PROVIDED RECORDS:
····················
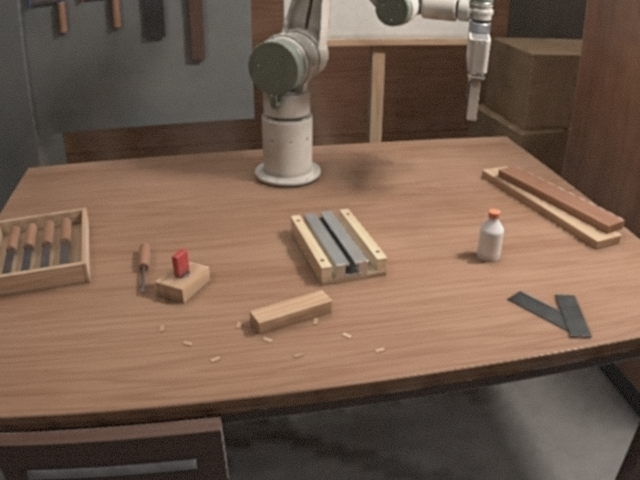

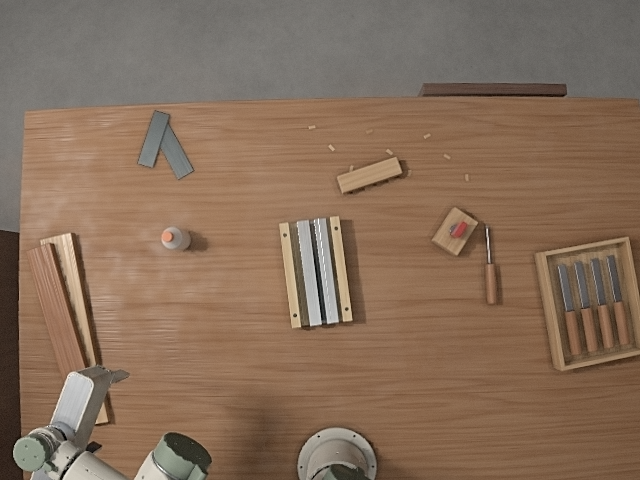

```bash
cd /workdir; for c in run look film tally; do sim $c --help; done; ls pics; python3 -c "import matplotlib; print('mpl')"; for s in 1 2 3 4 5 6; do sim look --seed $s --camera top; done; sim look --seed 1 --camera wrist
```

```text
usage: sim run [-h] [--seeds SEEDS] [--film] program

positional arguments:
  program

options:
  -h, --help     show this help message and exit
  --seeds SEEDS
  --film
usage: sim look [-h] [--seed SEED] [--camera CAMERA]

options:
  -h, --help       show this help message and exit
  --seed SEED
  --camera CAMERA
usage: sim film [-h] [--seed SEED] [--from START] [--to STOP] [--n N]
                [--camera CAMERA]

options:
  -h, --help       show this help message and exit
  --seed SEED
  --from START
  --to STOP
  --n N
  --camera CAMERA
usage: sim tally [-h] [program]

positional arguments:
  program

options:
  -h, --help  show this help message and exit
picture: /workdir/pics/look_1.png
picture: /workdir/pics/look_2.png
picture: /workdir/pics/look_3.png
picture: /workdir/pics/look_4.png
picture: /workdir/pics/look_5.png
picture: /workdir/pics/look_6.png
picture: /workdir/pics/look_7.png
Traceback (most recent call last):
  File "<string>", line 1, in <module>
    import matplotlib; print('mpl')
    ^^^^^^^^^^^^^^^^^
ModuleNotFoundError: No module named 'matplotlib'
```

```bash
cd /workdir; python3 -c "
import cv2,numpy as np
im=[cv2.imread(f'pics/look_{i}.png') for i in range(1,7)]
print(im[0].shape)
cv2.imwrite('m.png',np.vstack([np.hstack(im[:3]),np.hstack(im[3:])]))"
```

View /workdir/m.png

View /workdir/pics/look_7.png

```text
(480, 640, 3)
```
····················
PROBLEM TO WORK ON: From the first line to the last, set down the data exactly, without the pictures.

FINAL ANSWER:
```bash
cd /workdir; for c in run look film tally; do sim $c --help; done; ls pics; python3 -c "import matplotlib; print('mpl')"; for s in 1 2 3 4 5 6; do sim look --seed $s --camera top; done; sim look --seed 1 --camera wrist
```

```text
usage: sim run [-h] [--seeds SEEDS] [--film] program

positional arguments:
  program

options:
  -h, --help     show this help message and exit
  --seeds SEEDS
  --film
usage: sim look [-h] [--seed SEED] [--camera CAMERA]

options:
  -h, --help       show this help message and exit
  --seed SEED
  --camera CAMERA
usage: sim film [-h] [--seed SEED] [--from START] [--to STOP] [--n N]
                [--camera CAMERA]

options:
  -h, --help       show this help message and exit
  --seed SEED
  --from START
  --to STOP
  --n N
  --camera CAMERA
usage: sim tally [-h] [program]

positional arguments:
  program

options:
  -h, --help  show this help message and exit
picture: /workdir/pics/look_1.png
picture: /workdir/pics/look_2.png
picture: /workdir/pics/look_3.png
picture: /workdir/pics/look_4.png
picture: /workdir/pics/look_5.png
picture: /workdir/pics/look_6.png
picture: /workdir/pics/look_7.png
Traceback (most recent call last):
  File "<string>", line 1, in <module>
    import matplotlib; print('mpl')
    ^^^^^^^^^^^^^^^^^
ModuleNotFoundError: No module named 'matplotlib'
```

```bash
cd /workdir; python3 -c "
import cv2,numpy as np
im=[cv2.imread(f'pics/look_{i}.png') for i in range(1,7)]
print(im[0].shape)
cv2.imwrite('m.png',np.vstack([np.hstack(im[:3]),np.hstack(im[3:])]))"
```

View /workdir/m.png

View /workdir/pics/look_7.png

```text
(480, 640, 3)
```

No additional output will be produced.